In November, the ACT team released its sixth and final public dataset in three papers published in the Journal of Cosmology and Astroparticle Physics. While cosmologists will continue to mine for data for years to come, the core team also provided a final set of analyzes and studies before saying goodbye for good.

Their findings were consistent with what studies like Planck’s had already identified: Something strange is happening as the universe expands. Current measurements of the expansion rate, known as the Hubble rate or Hubble constant, measured by early space probes such as Planck and ACT, reveal values ​​that are much slower than estimates based on nearby measurements such as supernova dimming.

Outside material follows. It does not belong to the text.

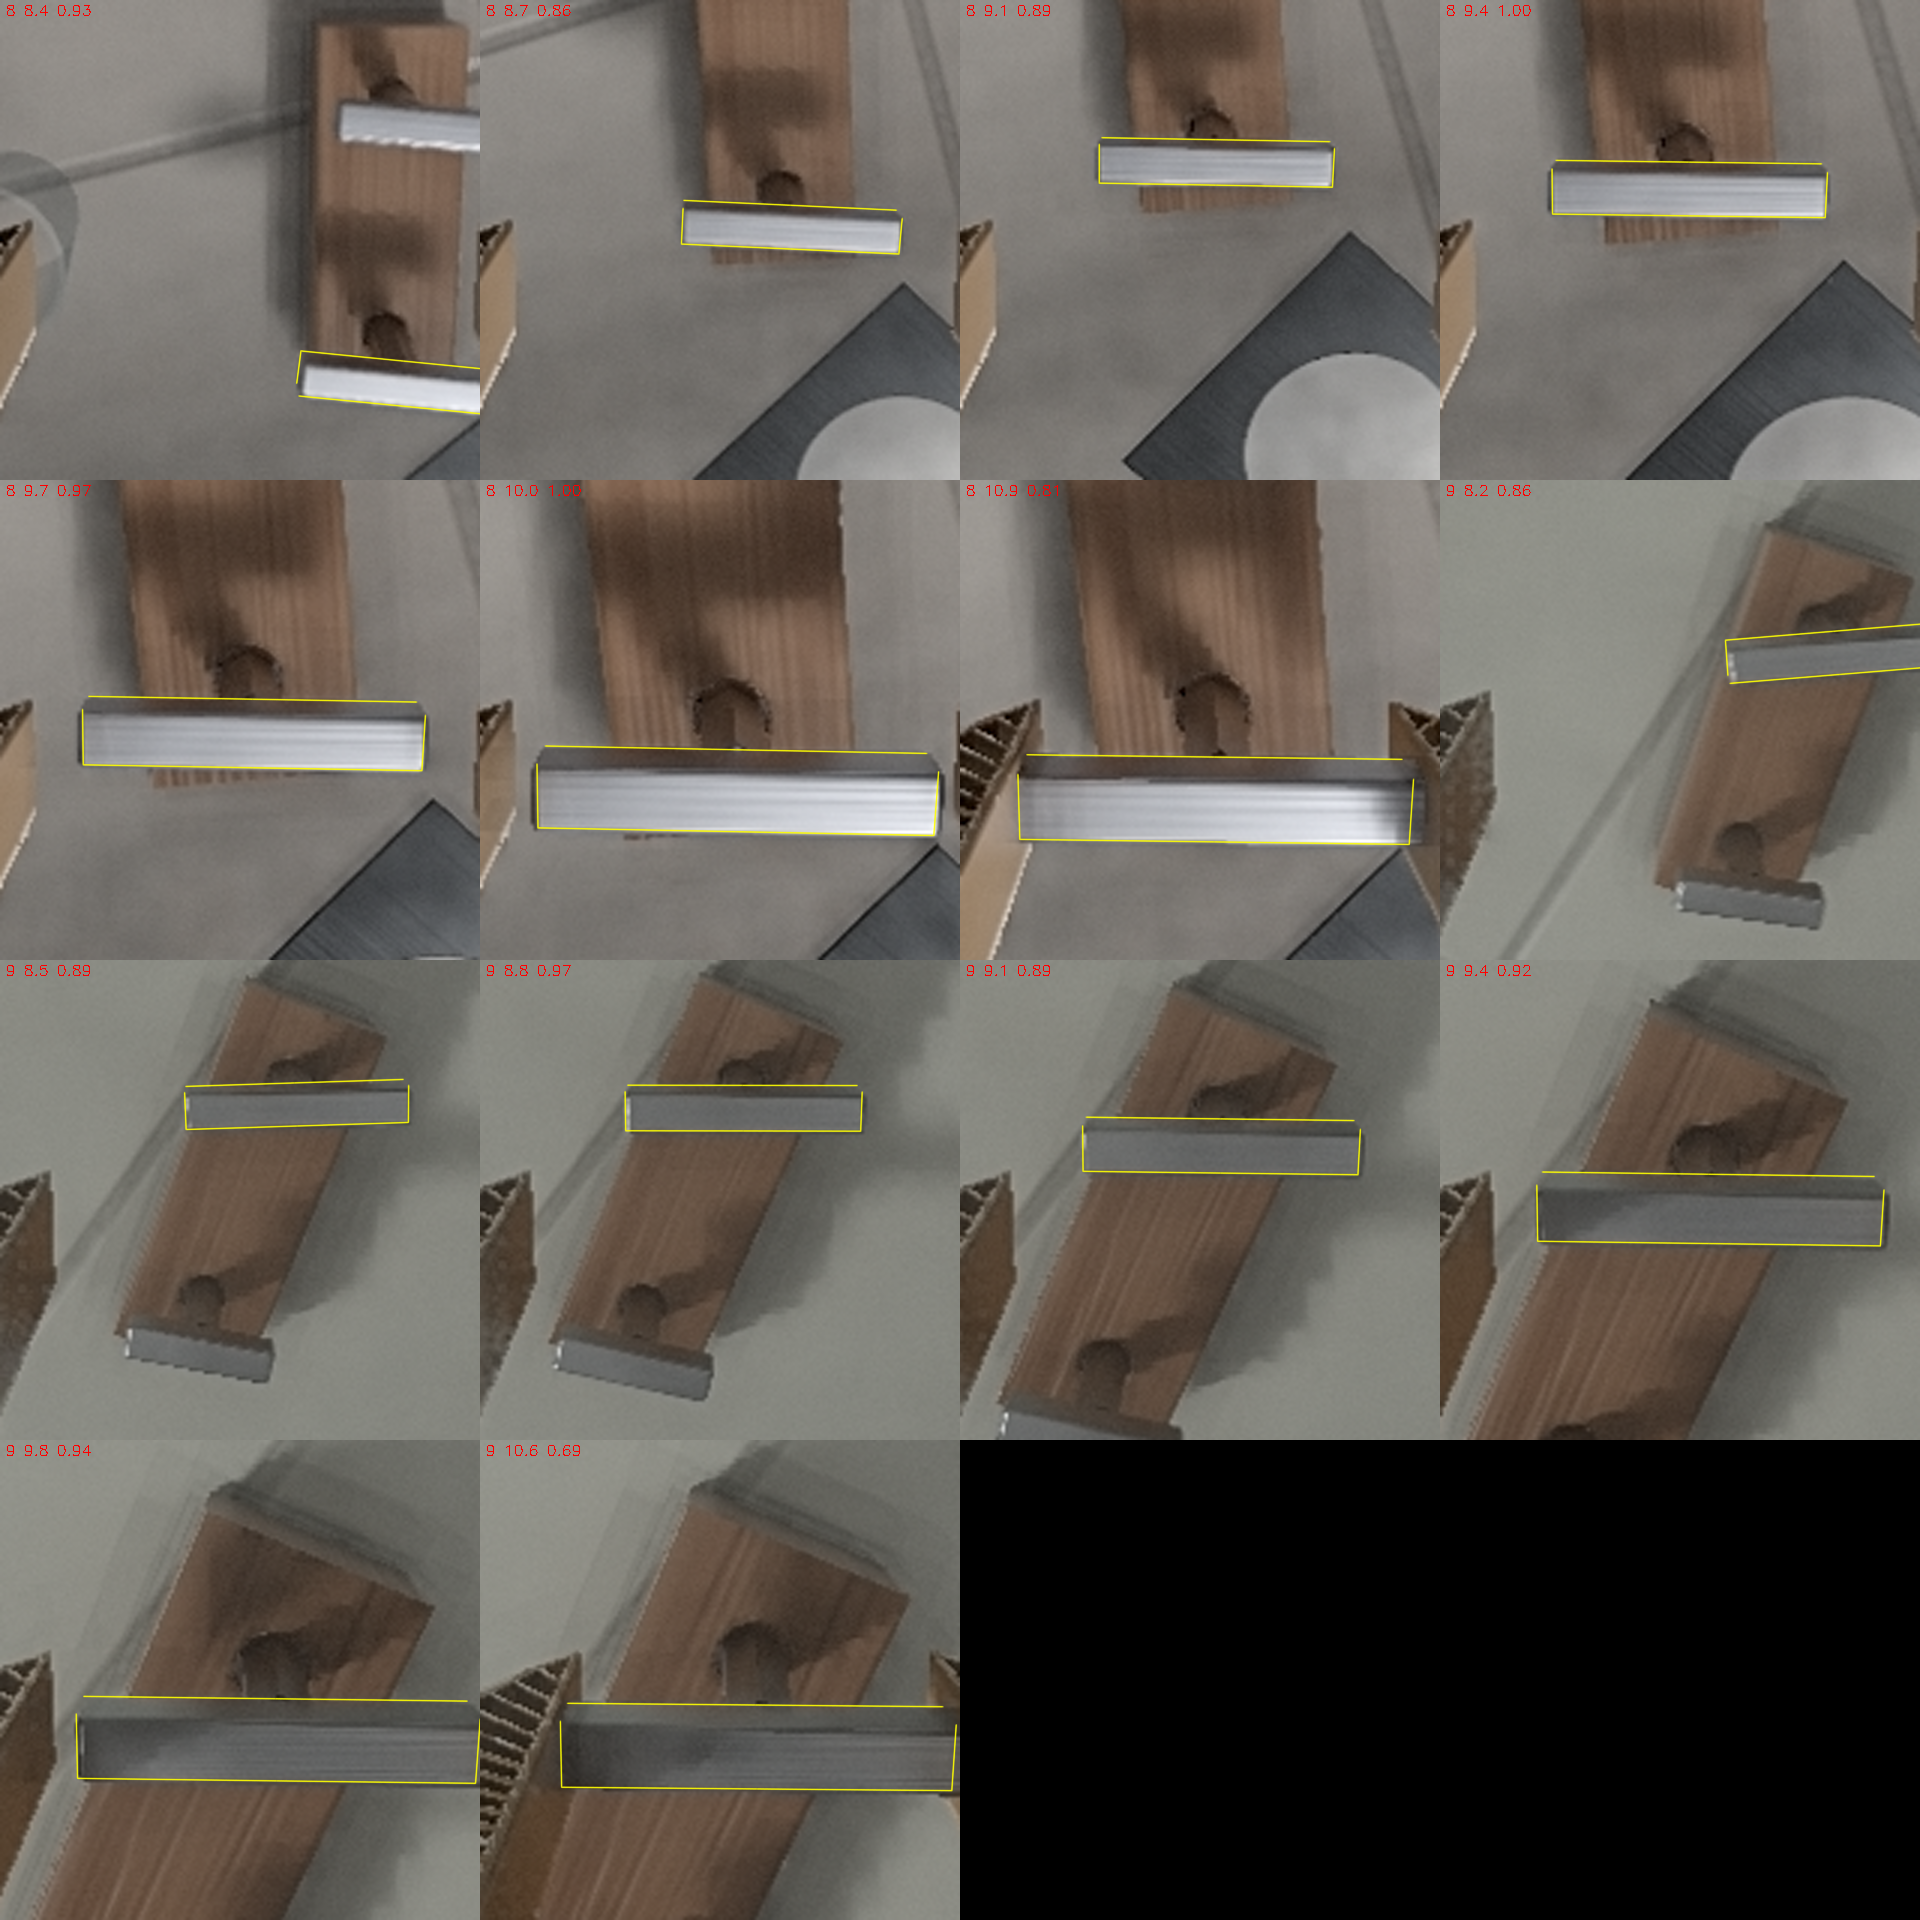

This contradiction has become known as the Hubble tension, and is perhaps the greatest unsolved mystery in modern cosmology. But ACT not only confirmed the existence of tension; It also ruined some very good ideas.

ACT axis 30 space models

Cosmologists have been busy concocting many theoretical explanations for the Hubble tension. Many of these are called “extended” cosmological models because they take the standard cosmological picture and add some additional components or forces to the universe.

However, these ingredients and powers do not only exist today. These would have also been present when CMB was first released. Therefore, ACT’s superior view of the CMB allowed the team to test many of these models (approximately 30 in fact).

They all failed.

But in science, you only lose if you learn nothing. Negative results of ACT are useful for cosmologists’ research. In other words, you can only know the correct answer by erasing all the wrong answers.